Just because it’s the holidays doesn’t mean we have to be all hoity-toity and ignore the perfectly amazing little legumes whiling away the time in our cupboard. Yes, I’m talking about the lentils you bought recently but have considered too humble for your dinner party guests.  I know that in betwixt these festivities you, like me, need some simple, healthy, and comforting food, and lentils are just waiting to be appreciated for their awesomeness. Lentils have been staples of Indian, African, and Middle Eastern cuisines for thousands of years, and it’s high time we all got on board!  We visited India last December, and our favorite dishes by far were the incredible Bengal lentil curries.

There are many reasons to cozy up to this legume. First of all, they are one of the easiest ways to get your daily dose of fiber and protein (1/2 cup = 9 grams fiber, 12 grams protein!), and tons of other important vitamins and minerals, most notably magnesium, calcium, iron, folate, phosphorus, and potassium.

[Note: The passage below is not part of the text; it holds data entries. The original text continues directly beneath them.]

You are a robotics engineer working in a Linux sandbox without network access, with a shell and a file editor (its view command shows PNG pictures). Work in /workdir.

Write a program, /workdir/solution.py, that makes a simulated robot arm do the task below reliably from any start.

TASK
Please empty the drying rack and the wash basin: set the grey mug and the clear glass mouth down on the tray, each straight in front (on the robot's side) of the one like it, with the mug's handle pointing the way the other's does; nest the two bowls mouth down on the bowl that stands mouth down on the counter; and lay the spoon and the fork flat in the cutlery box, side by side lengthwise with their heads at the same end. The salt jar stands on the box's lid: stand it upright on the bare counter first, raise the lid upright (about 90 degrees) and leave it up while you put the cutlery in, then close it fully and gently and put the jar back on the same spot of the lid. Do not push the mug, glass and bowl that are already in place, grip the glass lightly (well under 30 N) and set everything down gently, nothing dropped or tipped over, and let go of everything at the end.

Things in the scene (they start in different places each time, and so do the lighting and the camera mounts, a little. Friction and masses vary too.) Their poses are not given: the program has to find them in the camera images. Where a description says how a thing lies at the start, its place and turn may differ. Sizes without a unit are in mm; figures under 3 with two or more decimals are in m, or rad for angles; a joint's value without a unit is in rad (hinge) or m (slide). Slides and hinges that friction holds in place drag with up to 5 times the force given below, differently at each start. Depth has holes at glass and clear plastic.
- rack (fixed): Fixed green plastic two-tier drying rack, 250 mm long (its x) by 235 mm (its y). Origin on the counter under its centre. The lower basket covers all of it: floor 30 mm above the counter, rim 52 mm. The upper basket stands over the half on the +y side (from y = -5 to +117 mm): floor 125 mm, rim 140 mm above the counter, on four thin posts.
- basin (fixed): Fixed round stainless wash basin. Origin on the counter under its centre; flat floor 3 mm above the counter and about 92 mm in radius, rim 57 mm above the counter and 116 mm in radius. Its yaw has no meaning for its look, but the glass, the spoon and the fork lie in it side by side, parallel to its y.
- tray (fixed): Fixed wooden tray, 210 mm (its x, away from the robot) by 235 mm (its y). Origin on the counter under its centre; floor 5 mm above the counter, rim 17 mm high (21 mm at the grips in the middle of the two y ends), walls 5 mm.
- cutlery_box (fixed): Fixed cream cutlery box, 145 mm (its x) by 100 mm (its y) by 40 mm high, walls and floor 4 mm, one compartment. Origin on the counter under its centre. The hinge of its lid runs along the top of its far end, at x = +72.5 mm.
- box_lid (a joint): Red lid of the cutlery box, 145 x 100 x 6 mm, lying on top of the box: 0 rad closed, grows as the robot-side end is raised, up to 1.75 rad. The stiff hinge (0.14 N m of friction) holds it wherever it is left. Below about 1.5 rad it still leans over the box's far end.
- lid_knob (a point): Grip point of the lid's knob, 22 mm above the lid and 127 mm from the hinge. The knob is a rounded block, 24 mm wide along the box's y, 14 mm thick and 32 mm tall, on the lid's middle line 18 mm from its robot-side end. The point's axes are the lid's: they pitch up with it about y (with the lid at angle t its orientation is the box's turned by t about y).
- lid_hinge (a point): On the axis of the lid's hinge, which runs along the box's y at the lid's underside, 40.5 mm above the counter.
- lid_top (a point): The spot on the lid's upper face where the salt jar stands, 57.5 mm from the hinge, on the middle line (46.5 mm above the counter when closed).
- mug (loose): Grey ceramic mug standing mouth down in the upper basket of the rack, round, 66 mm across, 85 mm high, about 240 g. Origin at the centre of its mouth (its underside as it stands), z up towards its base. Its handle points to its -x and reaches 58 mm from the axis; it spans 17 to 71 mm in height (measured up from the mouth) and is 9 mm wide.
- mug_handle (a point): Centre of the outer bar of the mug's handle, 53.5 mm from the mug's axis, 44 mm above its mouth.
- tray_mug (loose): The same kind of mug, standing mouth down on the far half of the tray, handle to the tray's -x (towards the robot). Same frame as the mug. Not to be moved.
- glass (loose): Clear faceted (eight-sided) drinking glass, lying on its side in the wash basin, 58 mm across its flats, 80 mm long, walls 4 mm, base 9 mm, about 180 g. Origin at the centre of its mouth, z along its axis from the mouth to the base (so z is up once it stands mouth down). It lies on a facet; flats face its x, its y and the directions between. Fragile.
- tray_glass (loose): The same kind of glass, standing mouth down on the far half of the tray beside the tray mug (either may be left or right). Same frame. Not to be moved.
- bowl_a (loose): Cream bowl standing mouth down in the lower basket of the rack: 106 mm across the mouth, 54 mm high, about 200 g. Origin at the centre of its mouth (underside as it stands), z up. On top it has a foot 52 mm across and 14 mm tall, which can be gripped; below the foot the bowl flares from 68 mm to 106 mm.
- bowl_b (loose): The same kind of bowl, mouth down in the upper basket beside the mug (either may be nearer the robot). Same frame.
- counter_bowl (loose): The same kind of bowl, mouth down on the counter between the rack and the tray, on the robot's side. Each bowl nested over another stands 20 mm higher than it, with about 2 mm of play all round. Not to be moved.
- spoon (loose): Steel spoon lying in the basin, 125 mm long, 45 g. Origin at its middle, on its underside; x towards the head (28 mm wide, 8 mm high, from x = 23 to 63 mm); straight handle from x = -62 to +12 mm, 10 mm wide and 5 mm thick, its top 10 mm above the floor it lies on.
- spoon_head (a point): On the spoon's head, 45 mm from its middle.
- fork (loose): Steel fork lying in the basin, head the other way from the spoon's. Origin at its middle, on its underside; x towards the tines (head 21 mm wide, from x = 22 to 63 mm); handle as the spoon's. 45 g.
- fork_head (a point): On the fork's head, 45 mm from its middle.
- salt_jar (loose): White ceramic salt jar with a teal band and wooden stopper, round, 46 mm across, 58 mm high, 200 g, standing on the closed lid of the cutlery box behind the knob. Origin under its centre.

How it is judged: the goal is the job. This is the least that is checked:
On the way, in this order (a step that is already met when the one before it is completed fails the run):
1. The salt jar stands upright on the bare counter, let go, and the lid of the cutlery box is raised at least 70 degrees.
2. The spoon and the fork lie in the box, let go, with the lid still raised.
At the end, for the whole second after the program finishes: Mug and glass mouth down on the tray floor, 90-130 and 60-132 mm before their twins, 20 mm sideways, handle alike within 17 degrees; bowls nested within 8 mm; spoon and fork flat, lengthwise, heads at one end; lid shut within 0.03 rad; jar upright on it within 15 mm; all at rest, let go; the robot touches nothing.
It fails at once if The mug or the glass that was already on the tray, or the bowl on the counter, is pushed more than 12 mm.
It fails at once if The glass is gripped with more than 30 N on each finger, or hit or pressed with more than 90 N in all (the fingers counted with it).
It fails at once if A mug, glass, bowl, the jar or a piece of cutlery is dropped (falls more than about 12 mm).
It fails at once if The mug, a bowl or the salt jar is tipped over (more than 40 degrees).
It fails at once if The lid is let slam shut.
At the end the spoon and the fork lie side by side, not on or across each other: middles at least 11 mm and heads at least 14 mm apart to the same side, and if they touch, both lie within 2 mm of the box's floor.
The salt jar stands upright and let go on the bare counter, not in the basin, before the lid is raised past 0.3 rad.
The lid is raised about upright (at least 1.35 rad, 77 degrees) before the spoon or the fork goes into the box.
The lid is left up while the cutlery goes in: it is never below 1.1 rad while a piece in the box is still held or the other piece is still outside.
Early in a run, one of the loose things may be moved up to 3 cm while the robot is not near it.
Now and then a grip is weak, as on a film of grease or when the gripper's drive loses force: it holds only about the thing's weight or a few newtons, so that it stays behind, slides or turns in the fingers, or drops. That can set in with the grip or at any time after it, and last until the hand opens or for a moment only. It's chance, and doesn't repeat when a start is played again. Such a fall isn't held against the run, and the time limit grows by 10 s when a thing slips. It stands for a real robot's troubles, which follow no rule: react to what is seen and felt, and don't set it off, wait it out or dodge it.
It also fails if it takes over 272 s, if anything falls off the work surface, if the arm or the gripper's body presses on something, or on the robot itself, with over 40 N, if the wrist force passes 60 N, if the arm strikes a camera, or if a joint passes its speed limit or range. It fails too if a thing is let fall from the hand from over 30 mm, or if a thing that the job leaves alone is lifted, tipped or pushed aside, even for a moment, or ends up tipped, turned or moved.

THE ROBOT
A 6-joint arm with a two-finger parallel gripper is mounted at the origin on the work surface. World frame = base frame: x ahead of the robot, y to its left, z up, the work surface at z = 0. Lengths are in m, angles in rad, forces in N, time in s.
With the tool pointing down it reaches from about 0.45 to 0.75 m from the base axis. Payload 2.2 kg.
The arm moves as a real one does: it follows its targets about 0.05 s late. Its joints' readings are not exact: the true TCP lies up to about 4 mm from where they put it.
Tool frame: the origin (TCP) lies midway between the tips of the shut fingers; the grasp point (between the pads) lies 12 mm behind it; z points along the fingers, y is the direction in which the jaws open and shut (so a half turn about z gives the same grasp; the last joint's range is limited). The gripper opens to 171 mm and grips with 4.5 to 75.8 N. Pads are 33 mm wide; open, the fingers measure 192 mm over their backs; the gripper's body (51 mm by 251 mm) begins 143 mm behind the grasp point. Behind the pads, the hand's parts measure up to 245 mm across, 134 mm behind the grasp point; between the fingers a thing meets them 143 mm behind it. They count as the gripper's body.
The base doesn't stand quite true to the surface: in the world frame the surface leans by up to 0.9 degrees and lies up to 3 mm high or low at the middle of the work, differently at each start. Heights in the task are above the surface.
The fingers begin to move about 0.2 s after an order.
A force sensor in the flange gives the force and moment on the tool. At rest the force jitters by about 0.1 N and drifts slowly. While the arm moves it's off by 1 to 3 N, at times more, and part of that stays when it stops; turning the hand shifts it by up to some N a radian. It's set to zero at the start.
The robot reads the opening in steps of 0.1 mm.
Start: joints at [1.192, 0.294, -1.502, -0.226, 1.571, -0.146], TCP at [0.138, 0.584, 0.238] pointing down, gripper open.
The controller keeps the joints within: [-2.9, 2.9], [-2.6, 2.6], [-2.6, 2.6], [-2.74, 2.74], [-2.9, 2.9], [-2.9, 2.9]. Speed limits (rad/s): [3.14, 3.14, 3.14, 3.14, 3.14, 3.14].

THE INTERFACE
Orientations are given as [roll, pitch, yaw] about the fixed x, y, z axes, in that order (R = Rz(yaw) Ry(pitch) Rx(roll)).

Further, lentils — unlike most other beans (lentils are technically considered “pulses,” not really beans, but let’s not get technical) — do not need to be soaked and can be quickly cooked to perfection (whilst absorbing spices and flavors) in just 20 minutes. Oh, and certainly not least, lentils are inexpensive, usually under $3 for a 16 oz bag of organic lentils. As I say, what’s not to love? 

You can certainly use lentils in salads, veggie burgers, and lentil roasts, but I like them best cooked simply and served warm. Here are a couple of easy recipes to add to your repertoire! 

Curried Lentil Stew

  • 2-3 t. olive oil
  • 1 large sweet onion, chopped
  • 3-4 carrots, chopped (or whole if you prefer)
  • 1 cup cauliflower, chopped into florets
  • 3 cloves garlic, minced
  • 2 cans diced organic tomatoes
  • 1 cup lentils, green or brown (red are gorgeous but get too mushy!)
  • 3 cups vegetable stock (or water)
  • 2 t. curry powder
  • 1 t thyme (dried)
  • 1 t sea salt
  • black pepper, to taste
  • 1 T balsamic vinegar
  • 1 T lemon juice

1. First, add onions and carrots to your heated olive oil. Cook for about 7-9 minutes, stirring occasionally, then add garlic and cook for about one more minute. You’ll want to just stop now because your kitchen will be smelling so very nice, but push forward! Your family is depending on you!

2. Rinse your darling lentils, looking out for stones, then put them in with the onion mixture, also adding the broth, tomatoes, curry powder, thyme, salt, and pepper.

3. Bring to a boil, then reduce heat and simmer for about 25-30 minutes. Add in your cauliflower and cook for another 10 minutes or so, until lentils and veggies are tender. Remove from heat, stir in vinegar and lemon juice, and you’re done. Yummilicious. I’ve also made this with sweet potatoes and added spinach . . . you really can’t go wrong! Serve over brown rice, baked potatoes, with cornbread or chips, topped with a dollop of soy sour cream and chives or other fresh herbs.



Easy Lentils and Rice (adapted from Veganomicon)

I love this recipe because it is so quick and takes relatively few ingredients or brain power, which is kind of where I’m at this week. You can also fancy it up by topping with chopped avocado, baked yams, broccoli, or caramelized onions. (To caramelize onions, just slice 2-3 sweet onions thinly, stir in 3-4 tablespoons olive oil and salt, then place in a baking dish and bake at 400 degrees for 25 minutes, stirring occasionally.)  I also love the pairing of lentils with cinnamon, so so good!

  • 1 cup lentils (I like green or brown best)
  • 1 cup rice, brown or white, rinsed (I have used jasmine and basmati)
  • 1 cinnamon stick
  • 1/2 t. allspice
  • 1 1/2 t. cumin

1. Bring four cups of water to boil in a large saucepan or pot. Add rice, cinnamon stick, and spices. Bring back to a boil, lower heat, and simmer for 15 minutes.

2. Add lentils (after rinsing!) and bring back to a boil, then simmer on low until liquid is absorbed, about 35-40 more minutes. Remove from heat, remove cinnamon stick (unless someone loves chomping into that!), and mission accomplished! If you went to the trouble to make the onions, throw those in there, of course.  I often add a bit of sea salt and black pepper too, as needed. Try this alongside a fresh tomato – cucumber – red onion salad for a Mediterranean twist in winter. Happy lentil eating, my friends!